Developing a common expectation of what constitutes appropriate, sufficient, and optimal clinical evidence for DTx will lead to safer product use and prevent unnecessary delays in providing patients around the world with access to high-quality, clinically validated DTx products.
- https://www.ncbi.nlm.nih.gov/pmc/articles/PMC4732571/; https://mhealth.jmir.org/2016/3/e107
About the authors
Megan Coder, PharmD, MBA, is chief policy officer of the Digital Therapeutics Alliance (DTA), an international non-profit trade association of industry leaders and stakeholders dedicated to improving clinical and health economic outcomes through the use of high quality, evidence-based digital therapeutics (DTx). Coder founded the DTA in 2017 and remains instrumental in developing the foundations for this quickly evolving industry. She leads the DTA’s efforts related to thought leadership, global policy, international standard development, and the Alliance’s DTx Value Assessment & Integration Guide.
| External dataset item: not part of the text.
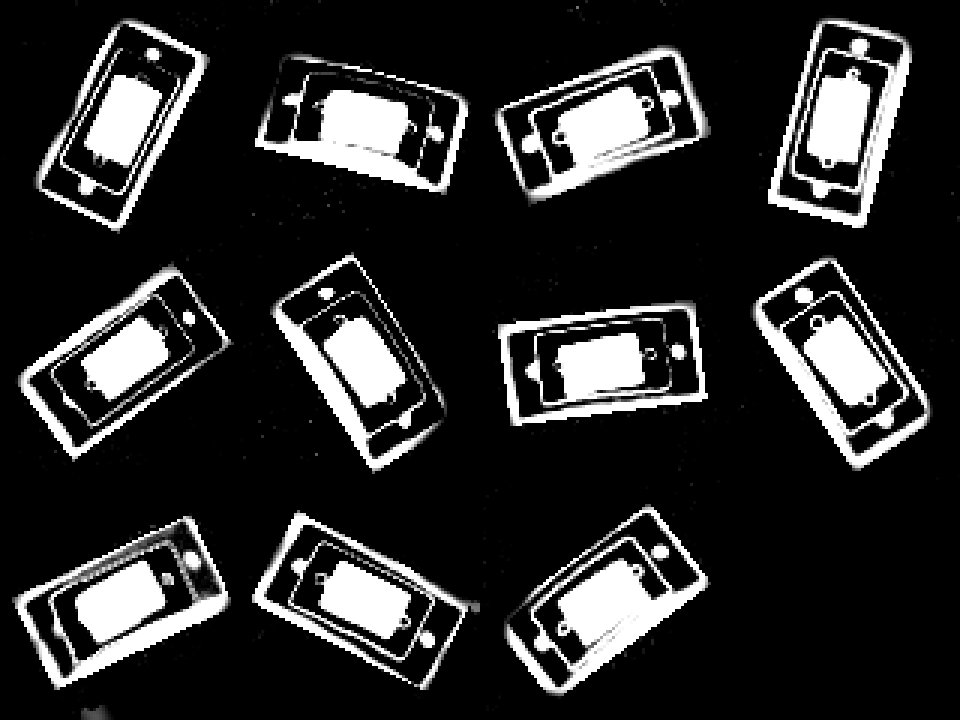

Pooja Raghani, M.S., Psy.D., is director of Industry Affairs at the Digital Therapeutics Alliance (DTA). She leads efforts related to global thought leadership, DTx policy analysis, and resource development for patients, clinicians, policymakers, and payors. Raghani has an interdisciplinary background in biochemistry, biomedical informatics, and clinical psychology. She is passionate about scaling the dissemination of digital, evidence-based clinical interventions to improve population health outcomes.
Whitney Stewart has 10 years of experience in clinical trial operations. Currently, as a director of Clinical Project Management at Curebase, she oversees the execution of numerous trials, including many for digital therapeutics.
Dario Motti is evidence lead for Regulated Digital Products at Roche. He has more than 15 years of experience in pre-clinical and clinical research, many spent in the digital and medical device space. He focuses on supporting product teams in delivering effective, beneficial, and impactful digital solutions into the hands of patients and care teams worldwide.
Simon Thomas is president of Freespira. He is a proven leader with experience developing and bringing to market new medical devices and treatments. Thomas joined at Freespira’s founding and in the years since has led product development, clinical studies, quality, biostatistics, finance, operations, and regulatory approvals, including the company’s two FDA clearances. Before Freespira, he led engineering, research and development, QA/RA, and operations for a number of medical technology companies.